The tool is a side-project that I worked on in my free time and weekends. The idea for the project stems from the observation that I have at L'Oréal. Social medial evaluation is one of the most tedious tasks that we have. Manually copying every comment and classifying them can grow extremely frustrating when it comes to hundreds or even thousands. Employees have to spend most of their working day doing it when a campaign hits.
The project aligns perfectly well with my philosophy of ML design. Employing machine learning systems to reduce unnecessary working hours and harvest the potential of unstructured data. Hopefully, it is also the first foundation to a larger market monitoring system, a personal project goal of mine.
The tool is not perfect. Due to the nature of a problem (few-shot learning), the classifier is exposed to a limited amount of data. However, the tool changes the problem type for end-user from classification to validation, which can significantly reduce effort. A loop-back system is also implemented to improve the model over time as uses. The automation of comment download is too a tremendous help.
The tool is built fully using Python, from data crawling to classification, using multiple different libraries to create a full pipeline.
Since there is no Facebook comment dataset out there, and the label is designed for optima social media post evaluation. Therefore, this boils down to a few-shot problem and depends on the amount of data that I can crawl and manually classify.
The label for this data will be the following:
Brand Love (L)
Brand Hate (H)
Question - Interest of the product (Q)
Discuss, Reply to tag only (D)
Page Getter
Facebook is relatively private when it comes to anonymous users. Therefore, a simple request is not going to be usable. The Facebook API is also considered, but it has a fixed quota and will cost extra if it exceeds the limit.
My solution is an HTML getter using Selenium. It will mimic and have access to any information available to a normal user. Selenium is needed to help add my personal account cookies to the browser to save login time and validation.
In this project rather than using the normal Facebook URL, the m.facebook version is employed, a lighter version of Facebook for phone’s browsers. The special thing about this version is its simple structure, easy to understand HTML layout.
Since we need the full HTML page of the post, the power of interaction from Selenium is utilized
click to extend every comment
click to get reply on a post
Comment Getter
A comment getter is relatively simple since the page getter has done most of the hard work. Its only job is to extract comments and replies using class using BeautifulSoup via class name.
Luckily the m.facebook structure is fix and class names are the same across multiple post pages.

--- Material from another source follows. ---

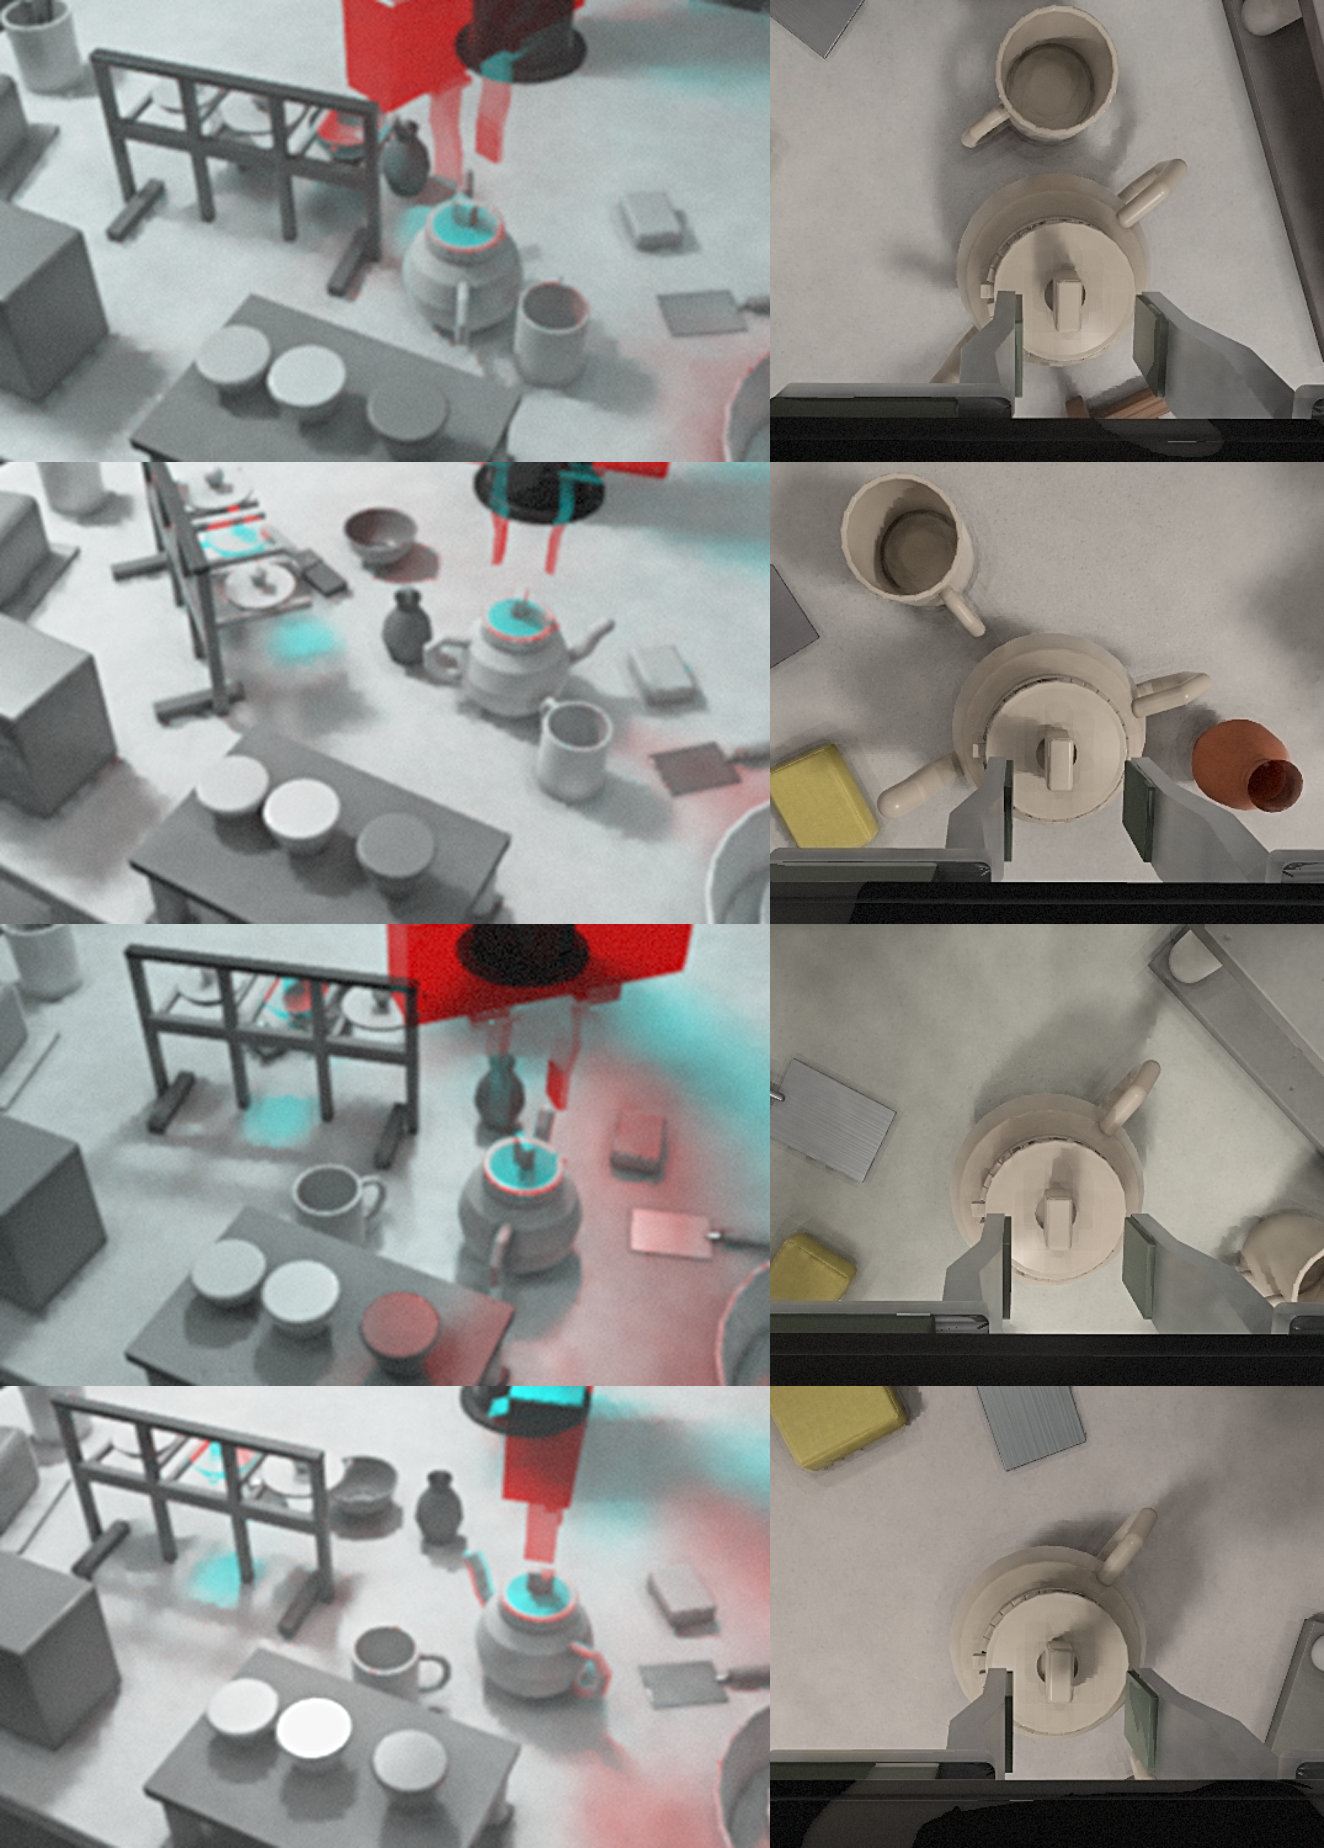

I am personally most excited about this part. Many solutions are considered, from a normal probabilistic model to a sequential architecture. A prominent possibility is to use the available Amazon review dataset to train a Bidirectional GRU model, then use it to predict the mined comment. However, this approach has many drawbacks. The distribution of Facebook post comments and Amazon reviews is significantly different. Moreover, the label of the Amazon dataset is a rating given by the customers, which is not optimal for social medial evaluation.
Because of the lack of labeled data, the project is basically a few-shot learning problem. The final solution and I believe to be the best approach, is to implement transfer learning using BERT, SVC, and a loop-back system.
Transformer
BERT (Bidirectional Encoder Representations from Transformers) developed by Google AI, the most state-of-the-art deep learning model out there, perform significantly well in a wide variety of NLP tasks. In this case, BERT can be used as a transfer to convert word to vector, a feature extractor.
This feature extractor is extremely powerful and able to capture the context of a given corpus, in terms significantly reduced the sample needed. Transfer learning, the method that resues a more advanced model to assist similar issues has corrected our lack of training example perfectly.
Moreover, the up-sampling technique is also employed to assist with some of the unbalanced labels. This may cause overfit at the beginning, but the problem should be fixed as the dataset grows.
Classifier
SVC (Support Vector Machine Classifier) is famous for its ability to deal with high-dimensional data. A BERT transformer can convert text to a 768 number array, and the fact that training examples are limited, SVC is perfect for the job.
As the training set grows, SVC can notably slow down, by then we can substitute it with another model.
Loop-back
The Loop-back system is an idea of my to improve the performance of the model as end-user run the tool. As mentioned before, the model is not perfect, the lack of training data and up-sampling techniques can cause significant overfitting.
However, the tool transforms the problem for end-user from classification to validation. And employees validate the results of the model, that data can be collected for further training. Creating a natural feedback system, which helps refine the performance of the tool as time goes by.